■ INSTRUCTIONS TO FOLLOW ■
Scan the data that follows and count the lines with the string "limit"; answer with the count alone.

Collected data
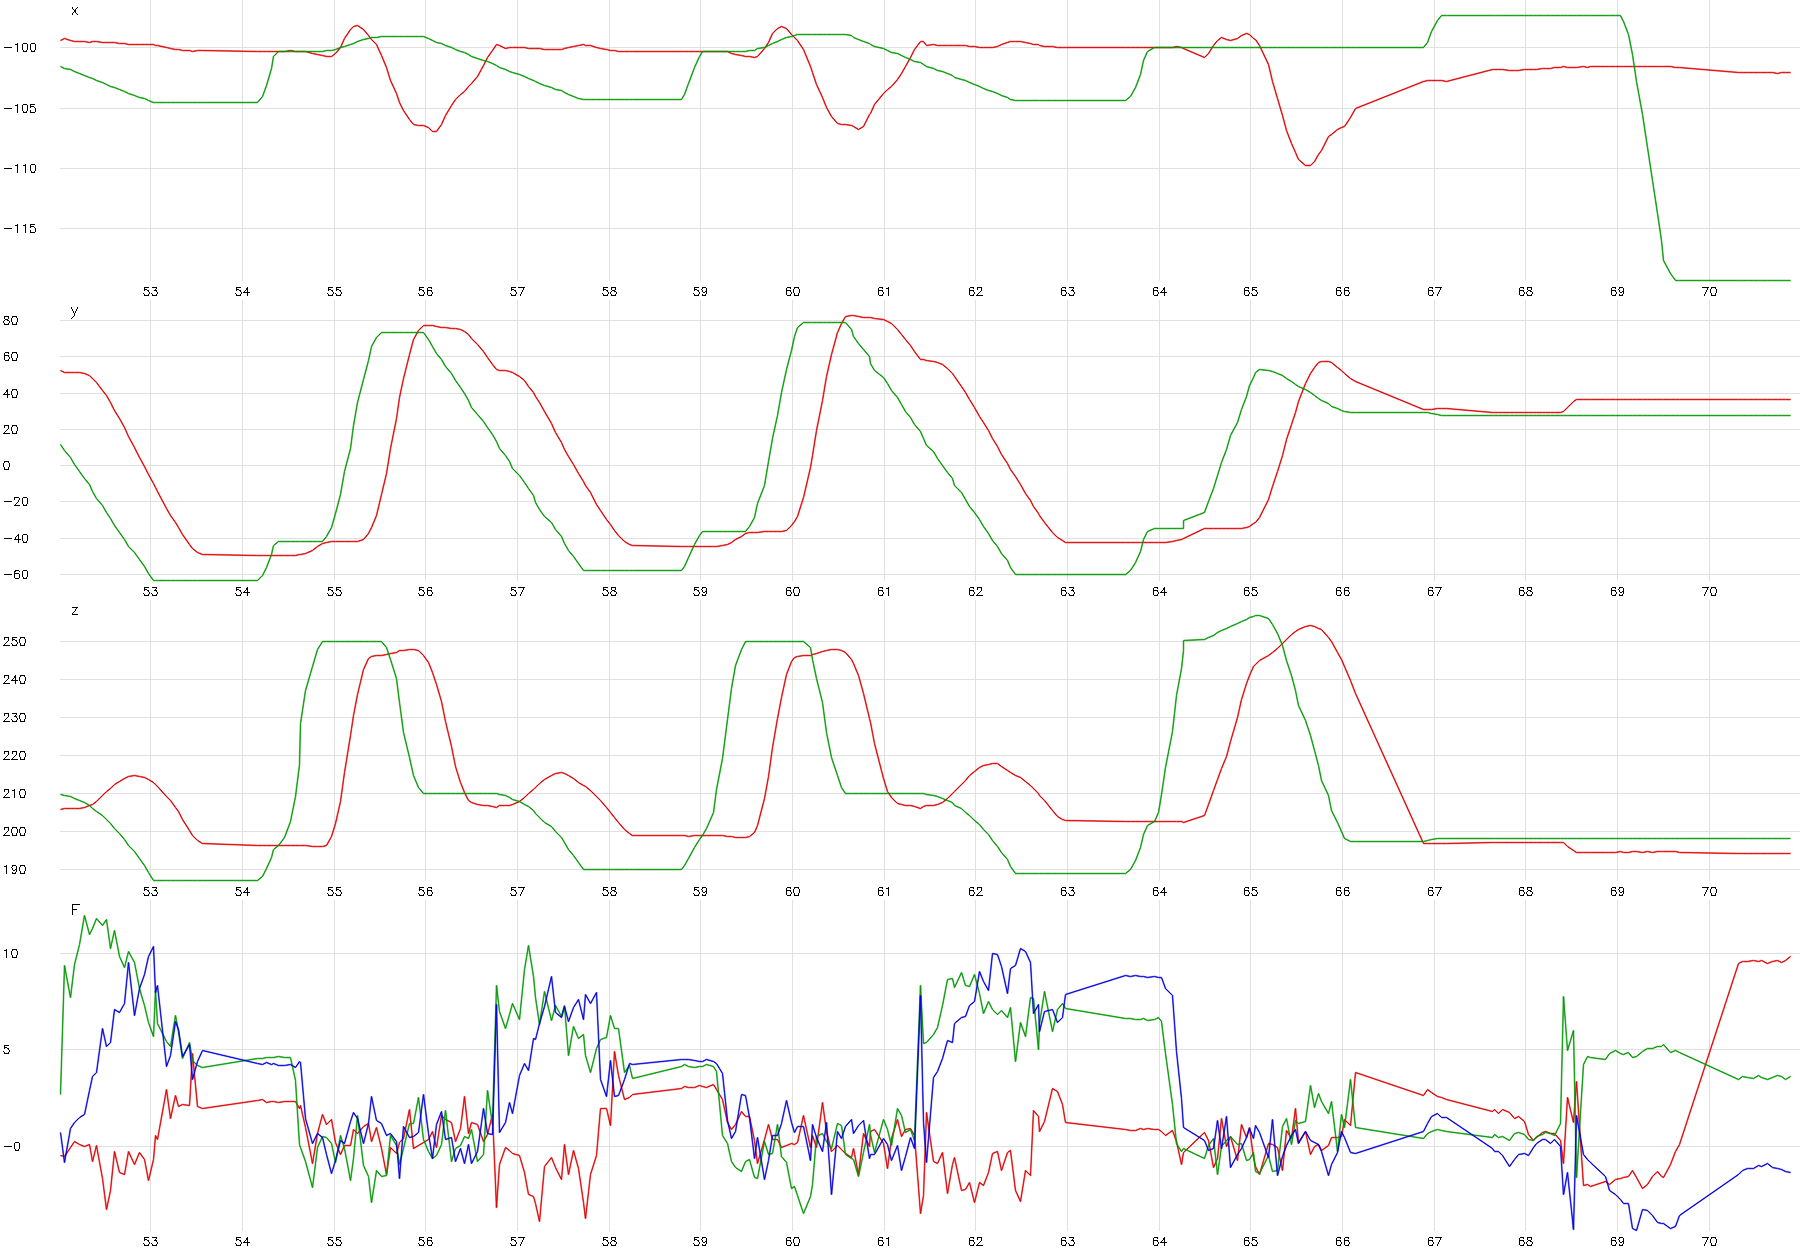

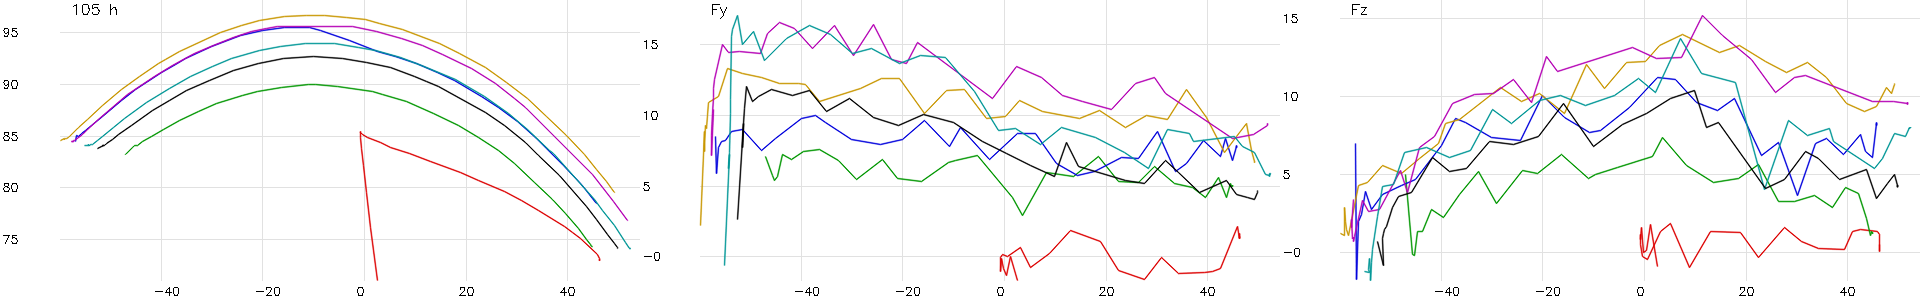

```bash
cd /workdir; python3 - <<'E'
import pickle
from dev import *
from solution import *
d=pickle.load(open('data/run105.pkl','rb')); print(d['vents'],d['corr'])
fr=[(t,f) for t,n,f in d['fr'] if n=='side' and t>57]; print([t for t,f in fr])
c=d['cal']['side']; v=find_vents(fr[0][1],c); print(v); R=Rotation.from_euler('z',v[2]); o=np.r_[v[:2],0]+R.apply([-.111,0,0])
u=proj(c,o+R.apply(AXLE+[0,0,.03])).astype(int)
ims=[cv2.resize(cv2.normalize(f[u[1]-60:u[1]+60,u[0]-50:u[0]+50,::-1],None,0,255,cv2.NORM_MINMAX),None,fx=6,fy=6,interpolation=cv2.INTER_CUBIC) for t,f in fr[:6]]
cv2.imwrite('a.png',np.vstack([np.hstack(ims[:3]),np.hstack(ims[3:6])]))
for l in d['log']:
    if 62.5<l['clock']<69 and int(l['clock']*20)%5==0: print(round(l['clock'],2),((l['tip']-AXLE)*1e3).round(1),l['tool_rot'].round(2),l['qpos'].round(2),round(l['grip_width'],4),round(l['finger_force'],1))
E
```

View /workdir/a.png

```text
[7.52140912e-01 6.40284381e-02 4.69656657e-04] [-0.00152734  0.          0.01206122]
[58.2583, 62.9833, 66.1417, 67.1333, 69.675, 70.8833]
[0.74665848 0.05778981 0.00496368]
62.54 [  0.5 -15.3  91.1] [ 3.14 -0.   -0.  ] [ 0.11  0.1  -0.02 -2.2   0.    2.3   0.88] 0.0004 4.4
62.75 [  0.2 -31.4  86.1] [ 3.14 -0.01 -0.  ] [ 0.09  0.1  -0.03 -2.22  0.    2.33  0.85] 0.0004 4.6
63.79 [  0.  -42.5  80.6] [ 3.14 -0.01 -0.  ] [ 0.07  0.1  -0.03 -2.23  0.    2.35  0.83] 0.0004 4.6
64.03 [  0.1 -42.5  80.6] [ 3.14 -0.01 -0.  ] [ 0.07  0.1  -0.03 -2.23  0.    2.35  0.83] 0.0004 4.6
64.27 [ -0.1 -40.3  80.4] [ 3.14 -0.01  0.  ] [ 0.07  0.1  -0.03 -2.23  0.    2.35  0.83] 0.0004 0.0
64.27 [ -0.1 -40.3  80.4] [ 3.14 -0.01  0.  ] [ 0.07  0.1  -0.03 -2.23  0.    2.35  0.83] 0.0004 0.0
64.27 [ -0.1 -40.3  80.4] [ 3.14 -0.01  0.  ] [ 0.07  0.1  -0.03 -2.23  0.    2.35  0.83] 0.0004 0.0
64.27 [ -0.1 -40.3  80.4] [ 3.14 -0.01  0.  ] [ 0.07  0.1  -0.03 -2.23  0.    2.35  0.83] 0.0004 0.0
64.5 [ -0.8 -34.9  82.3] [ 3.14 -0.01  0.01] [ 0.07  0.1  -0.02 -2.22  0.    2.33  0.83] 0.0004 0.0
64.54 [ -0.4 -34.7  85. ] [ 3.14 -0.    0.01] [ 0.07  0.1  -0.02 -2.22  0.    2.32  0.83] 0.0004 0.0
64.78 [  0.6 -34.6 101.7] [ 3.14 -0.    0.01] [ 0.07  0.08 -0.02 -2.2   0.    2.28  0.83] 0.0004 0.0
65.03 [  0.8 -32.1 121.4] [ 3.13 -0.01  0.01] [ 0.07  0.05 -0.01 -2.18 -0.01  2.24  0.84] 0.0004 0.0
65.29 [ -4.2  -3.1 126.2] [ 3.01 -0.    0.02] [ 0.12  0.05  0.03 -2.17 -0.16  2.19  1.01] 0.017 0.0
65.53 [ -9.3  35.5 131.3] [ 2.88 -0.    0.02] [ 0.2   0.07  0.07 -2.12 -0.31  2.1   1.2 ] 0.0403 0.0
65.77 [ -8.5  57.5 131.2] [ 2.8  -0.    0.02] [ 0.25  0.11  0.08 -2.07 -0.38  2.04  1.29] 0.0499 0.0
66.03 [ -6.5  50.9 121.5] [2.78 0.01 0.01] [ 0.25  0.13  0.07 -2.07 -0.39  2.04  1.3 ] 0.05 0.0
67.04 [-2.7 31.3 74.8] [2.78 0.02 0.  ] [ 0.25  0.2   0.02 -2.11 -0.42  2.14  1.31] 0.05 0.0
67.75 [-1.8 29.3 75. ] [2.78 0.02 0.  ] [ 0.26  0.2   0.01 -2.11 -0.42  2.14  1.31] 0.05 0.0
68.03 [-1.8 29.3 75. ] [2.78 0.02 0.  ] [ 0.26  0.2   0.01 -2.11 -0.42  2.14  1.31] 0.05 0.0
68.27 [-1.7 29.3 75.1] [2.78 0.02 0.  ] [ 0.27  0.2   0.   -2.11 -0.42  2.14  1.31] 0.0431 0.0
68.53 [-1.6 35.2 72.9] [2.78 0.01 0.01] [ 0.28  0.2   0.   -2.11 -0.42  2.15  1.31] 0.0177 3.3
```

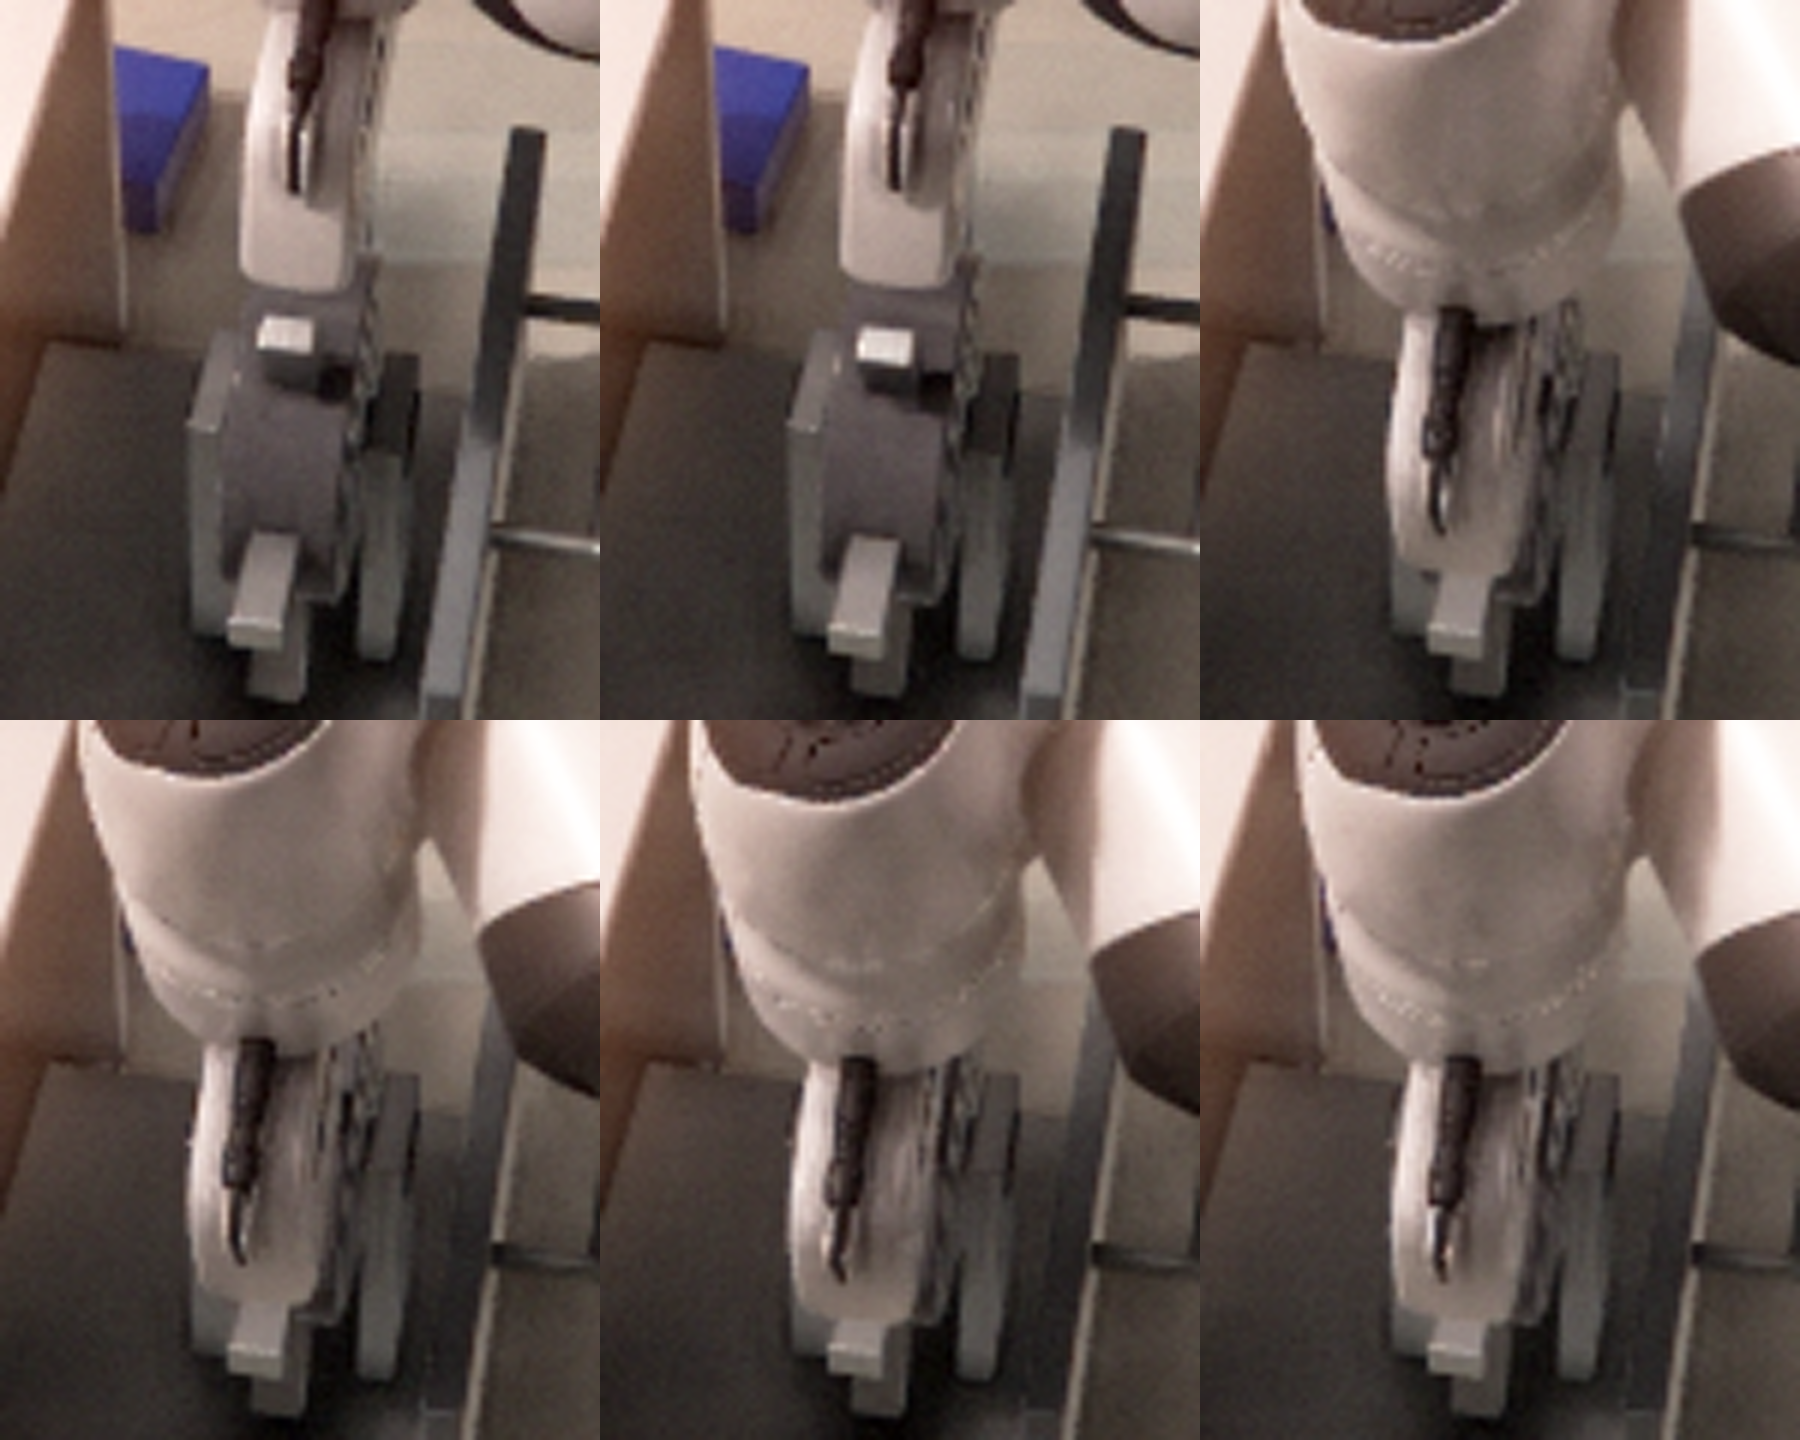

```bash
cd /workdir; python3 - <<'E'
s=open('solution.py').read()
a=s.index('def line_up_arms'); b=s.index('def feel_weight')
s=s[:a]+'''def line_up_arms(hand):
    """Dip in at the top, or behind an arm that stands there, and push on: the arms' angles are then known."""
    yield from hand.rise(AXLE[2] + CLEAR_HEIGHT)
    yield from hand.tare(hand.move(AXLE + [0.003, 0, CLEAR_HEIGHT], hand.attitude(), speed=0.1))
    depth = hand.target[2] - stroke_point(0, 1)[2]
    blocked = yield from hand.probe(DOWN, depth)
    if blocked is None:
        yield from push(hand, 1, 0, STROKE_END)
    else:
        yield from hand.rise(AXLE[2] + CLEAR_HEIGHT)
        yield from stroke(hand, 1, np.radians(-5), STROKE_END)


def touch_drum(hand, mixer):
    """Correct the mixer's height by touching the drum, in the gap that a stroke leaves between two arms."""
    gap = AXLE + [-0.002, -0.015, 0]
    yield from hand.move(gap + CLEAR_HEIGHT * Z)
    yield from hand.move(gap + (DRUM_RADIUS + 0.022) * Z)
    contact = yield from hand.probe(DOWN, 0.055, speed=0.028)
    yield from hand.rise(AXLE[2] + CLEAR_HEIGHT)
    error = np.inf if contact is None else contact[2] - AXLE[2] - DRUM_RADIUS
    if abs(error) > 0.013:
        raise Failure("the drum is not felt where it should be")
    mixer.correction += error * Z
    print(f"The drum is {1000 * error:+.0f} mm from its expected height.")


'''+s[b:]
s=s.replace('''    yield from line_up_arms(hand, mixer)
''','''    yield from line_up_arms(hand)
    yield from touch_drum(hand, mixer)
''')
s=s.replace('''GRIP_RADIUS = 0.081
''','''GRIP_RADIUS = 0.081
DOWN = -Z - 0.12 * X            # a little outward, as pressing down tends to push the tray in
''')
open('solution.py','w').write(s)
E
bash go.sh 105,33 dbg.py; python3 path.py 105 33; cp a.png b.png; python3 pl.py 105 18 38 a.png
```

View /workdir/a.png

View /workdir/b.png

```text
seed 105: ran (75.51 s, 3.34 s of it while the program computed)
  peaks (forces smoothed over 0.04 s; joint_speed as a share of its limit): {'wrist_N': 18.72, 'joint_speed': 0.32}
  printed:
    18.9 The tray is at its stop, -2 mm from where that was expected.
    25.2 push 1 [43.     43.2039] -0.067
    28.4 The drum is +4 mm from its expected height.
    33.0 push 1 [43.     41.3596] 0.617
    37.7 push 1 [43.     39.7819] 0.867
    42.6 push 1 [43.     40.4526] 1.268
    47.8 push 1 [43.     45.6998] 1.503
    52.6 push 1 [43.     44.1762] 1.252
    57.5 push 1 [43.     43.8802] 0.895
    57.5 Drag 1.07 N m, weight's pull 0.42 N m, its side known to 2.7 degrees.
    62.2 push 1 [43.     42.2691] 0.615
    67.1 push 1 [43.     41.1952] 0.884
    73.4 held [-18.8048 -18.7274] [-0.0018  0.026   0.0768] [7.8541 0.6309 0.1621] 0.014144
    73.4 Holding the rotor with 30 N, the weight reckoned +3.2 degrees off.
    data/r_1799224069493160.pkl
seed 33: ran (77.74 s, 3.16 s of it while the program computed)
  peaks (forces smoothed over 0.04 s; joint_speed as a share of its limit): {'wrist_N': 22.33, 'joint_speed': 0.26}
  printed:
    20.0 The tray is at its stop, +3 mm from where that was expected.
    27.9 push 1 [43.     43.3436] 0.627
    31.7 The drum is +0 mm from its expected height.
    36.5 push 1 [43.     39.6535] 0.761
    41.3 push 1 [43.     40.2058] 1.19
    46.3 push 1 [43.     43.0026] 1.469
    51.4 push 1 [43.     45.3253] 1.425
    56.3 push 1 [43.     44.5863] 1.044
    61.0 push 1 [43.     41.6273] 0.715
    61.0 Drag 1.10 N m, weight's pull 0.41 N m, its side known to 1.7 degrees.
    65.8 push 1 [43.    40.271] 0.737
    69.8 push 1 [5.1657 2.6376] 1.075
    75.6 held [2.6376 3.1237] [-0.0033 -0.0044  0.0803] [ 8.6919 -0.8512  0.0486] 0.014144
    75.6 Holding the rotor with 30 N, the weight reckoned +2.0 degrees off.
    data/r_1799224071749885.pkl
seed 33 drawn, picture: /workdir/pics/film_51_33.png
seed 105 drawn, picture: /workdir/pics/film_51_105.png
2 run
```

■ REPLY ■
2